Le suggestioni papillari suscitate dalla copertina di Yummy (BMG) trovano nelle 12 canzoni tutta la loro libidica soddisfazione accontentando finanche i palati più smaliziati, complice una scrittura mai leziosa o compiacente ai gusti dell’attuale e grazie anche alla voce di Tim Booth che non è invecchiata di un giorno, anzi si è arricchita di sfumature un tempo inedite ed oggi foriere di emozioni per tutte le stagioni.

Yummy, un lavoro tutto ad alto livello

Difficile trovare di questi tempi un album che non contenga riempitivi ma che, potenzialmente, potrebbe esprimere ogni canzone contenuta come un buon singolo, a partire proprio dalla prima, già eletta appunto a singolo apripista, Is This Love, come molte songs dei James da immaginarsela cantata tutti in coro durante un live. Si prosegue con la pungente Life’s a Fucking Miracle, quasi un anticanone dagli umori dance, la romanticheria futuribile di Better With You, il tuffo desertificato di Stay, ancora una dimostrazione di Less Is Better che tanti loro contemporanei dovrebbero aver imparato ma anche no, il crepuscolo fonosemantico di Shadow of a Giant che diventa strano raga e la distorsione in salsa autotune che poi diventa laica preghiera di Way over Your Head, quasi un omaggio al periodo Enoesque.

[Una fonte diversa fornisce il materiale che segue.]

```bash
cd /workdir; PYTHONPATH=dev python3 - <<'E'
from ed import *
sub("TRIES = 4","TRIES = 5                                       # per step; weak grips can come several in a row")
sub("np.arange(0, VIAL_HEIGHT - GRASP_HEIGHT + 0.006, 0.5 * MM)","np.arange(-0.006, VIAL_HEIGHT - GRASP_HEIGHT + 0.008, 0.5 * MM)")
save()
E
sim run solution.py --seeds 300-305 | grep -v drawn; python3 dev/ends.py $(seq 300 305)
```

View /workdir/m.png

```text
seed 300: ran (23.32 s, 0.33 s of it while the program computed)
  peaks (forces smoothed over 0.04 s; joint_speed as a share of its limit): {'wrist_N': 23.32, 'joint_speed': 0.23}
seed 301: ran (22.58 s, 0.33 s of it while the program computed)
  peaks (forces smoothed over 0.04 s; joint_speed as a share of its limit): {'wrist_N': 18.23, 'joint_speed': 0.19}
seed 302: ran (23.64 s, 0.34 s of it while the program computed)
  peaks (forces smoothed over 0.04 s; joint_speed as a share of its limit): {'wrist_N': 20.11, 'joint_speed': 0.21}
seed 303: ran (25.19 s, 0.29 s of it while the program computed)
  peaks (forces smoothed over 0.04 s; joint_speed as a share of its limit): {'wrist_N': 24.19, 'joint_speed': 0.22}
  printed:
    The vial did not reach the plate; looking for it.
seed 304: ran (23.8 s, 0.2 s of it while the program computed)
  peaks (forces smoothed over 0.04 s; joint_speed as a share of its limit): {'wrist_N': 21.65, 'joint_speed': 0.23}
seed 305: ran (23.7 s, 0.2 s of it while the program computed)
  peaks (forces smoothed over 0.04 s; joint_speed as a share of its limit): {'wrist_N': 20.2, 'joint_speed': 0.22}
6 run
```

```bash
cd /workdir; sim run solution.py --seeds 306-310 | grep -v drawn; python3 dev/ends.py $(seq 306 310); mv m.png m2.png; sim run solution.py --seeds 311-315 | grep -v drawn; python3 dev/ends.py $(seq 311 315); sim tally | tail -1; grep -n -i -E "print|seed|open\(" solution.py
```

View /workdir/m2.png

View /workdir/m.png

La condanna al nuovo paganesimo a portata di mano di Mobile God è obliqua e necessaria danza, altra roba che live spaccherà le giunture a noi senili fedeli, Our World è una para giga bucolica (ma occhio al video…), elemento sempre contraddistinguente i James sin dagli esordi, poco importa se di marca elettro che la fa tanto anni’80 senza nostalgie all’alluminio. Rogue, se si imparano gli accordi e si ringrazia per quel sapore di Cure di prima della scomparsa delle vena, ci si prepara per suonarla davanti un falò, Hey è infettata di elettronica purissima e quasi conia un genere, l’acustico sintetico, Butterfly omaggia l’immagine di copertina con una atmosfera da titoli di coda del vostro distopico preferito e la conclusiva Folks mette a disposizione delle parole riflessive di Booth una base tra l’atonale e il convenzionale perfettamente a fuoco.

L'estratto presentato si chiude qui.